Sunday, April 05, 2009

My mom's a serial killer

Well, sort of. She doesn't really kill people. She kills mosquitos.

Each evening, armed with an electronic mosquito-killing racket, she goes from room to room swatting at any flying pest that dares to hover in the vicinity.

Her yellow battery-operated machine looks as mild as a badminton racket but is far more lethal -- several volts of electricity frying any wayward mosquito that dares to penetrate its wire mesh.

Am not really sure if my mom likes eliminating them this way.
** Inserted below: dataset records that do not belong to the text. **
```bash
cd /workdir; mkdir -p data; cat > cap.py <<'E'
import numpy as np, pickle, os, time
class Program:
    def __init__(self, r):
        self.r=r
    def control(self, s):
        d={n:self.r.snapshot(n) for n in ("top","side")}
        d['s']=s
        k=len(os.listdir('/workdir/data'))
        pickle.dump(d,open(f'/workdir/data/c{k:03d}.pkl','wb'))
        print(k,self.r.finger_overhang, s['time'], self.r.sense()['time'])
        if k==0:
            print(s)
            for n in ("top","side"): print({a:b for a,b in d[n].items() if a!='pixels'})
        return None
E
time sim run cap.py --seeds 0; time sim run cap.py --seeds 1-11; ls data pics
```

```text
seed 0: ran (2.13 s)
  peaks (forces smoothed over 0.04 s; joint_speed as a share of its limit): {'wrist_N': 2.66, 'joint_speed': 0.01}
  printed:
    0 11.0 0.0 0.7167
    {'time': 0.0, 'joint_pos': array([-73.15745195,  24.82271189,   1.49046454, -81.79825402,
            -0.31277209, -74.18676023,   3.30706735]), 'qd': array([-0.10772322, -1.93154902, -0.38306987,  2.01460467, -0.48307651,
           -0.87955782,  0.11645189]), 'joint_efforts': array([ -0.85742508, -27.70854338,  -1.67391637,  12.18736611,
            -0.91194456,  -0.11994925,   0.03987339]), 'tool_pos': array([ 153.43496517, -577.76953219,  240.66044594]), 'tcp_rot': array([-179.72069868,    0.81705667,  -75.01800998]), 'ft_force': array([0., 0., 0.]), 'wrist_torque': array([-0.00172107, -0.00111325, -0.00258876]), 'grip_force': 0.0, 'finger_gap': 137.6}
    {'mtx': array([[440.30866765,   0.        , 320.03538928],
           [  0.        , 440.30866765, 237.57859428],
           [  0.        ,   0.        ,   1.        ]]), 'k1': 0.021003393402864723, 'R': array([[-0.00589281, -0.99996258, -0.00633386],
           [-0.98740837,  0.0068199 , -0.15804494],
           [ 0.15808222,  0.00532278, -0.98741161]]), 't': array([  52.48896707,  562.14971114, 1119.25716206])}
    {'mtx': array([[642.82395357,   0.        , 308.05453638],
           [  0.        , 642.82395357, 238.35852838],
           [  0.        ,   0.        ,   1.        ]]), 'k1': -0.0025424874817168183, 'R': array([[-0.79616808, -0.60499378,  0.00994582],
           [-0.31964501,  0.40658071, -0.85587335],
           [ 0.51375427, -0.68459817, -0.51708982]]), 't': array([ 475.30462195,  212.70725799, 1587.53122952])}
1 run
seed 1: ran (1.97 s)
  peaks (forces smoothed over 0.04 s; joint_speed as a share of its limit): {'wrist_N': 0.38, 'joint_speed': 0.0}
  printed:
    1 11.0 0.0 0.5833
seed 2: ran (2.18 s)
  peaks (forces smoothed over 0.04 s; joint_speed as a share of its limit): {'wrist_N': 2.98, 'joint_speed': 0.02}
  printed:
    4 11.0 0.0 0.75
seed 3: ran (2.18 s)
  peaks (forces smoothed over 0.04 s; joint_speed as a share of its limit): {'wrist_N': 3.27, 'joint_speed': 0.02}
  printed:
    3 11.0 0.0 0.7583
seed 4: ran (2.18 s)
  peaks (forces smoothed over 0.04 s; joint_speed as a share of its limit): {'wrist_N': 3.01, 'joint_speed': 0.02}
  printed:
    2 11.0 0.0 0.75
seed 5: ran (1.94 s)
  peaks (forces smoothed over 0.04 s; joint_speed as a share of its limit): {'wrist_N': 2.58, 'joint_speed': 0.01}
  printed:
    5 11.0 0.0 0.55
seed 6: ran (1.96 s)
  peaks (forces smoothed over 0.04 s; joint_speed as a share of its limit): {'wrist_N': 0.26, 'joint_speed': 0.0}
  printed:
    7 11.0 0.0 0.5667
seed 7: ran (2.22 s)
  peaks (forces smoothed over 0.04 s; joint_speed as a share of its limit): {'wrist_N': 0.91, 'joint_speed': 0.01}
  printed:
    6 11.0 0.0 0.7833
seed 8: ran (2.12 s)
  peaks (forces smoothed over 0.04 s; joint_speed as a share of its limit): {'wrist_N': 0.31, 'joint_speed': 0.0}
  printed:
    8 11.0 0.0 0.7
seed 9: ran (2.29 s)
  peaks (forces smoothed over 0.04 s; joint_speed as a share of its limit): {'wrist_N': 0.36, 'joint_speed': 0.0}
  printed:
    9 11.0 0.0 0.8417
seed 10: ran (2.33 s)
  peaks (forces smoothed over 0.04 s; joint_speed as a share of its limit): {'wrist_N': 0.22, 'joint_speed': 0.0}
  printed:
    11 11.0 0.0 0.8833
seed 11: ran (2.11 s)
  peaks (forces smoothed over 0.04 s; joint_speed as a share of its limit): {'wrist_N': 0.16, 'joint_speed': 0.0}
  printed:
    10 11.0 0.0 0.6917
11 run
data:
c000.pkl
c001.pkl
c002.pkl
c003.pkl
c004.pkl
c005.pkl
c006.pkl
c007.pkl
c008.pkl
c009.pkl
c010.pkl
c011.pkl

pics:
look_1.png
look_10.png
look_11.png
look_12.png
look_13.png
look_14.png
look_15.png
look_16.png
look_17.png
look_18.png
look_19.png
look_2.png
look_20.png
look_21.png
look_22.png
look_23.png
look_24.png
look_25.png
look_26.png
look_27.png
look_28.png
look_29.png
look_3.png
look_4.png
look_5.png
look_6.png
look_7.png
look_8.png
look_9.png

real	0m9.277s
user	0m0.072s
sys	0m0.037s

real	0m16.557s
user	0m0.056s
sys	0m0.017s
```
But there is this hint of a smile, almost a sense of achievement when she hits a Steffi Graf forehand, there's a spark and yet another mosquito bites the dust.

I like dogs and cats and don't really like mosquitos but even so, the sight of their carcasses stuck to the racket mesh gives me no special thrill.

I can't even watch television in peace. Mom swoops in, racket held high in her right hand, her eyes scanning the ceiling and walls for any sitting targets. She makes me get up from the couch so she can spot the enemy better -- and she does, there are always some nibbling away at my ankles.

Rest in peace, poor mosquito. Mom will not rest until she gets you, your children and your children's children all in one grave -- the kitchen dustbin.

"Aren't you scared?" I often ask her. "Think of all their souls in one place, plotting how they can avenge their deaths."

"They can send in reinforcements," says Mom. "I don't care."

And she doesn't. She's a professional killer, trained not to show any trace of emotion.

But I am still worried. What about the animal rights activists? Maneka Gandhi, please don't put my mom in prison. I promise I'll make her mend her ways.

Until then, I'll just put up a sign for all the mosquitos out there 'Don't come in here, please. My mom's gonna kill you'.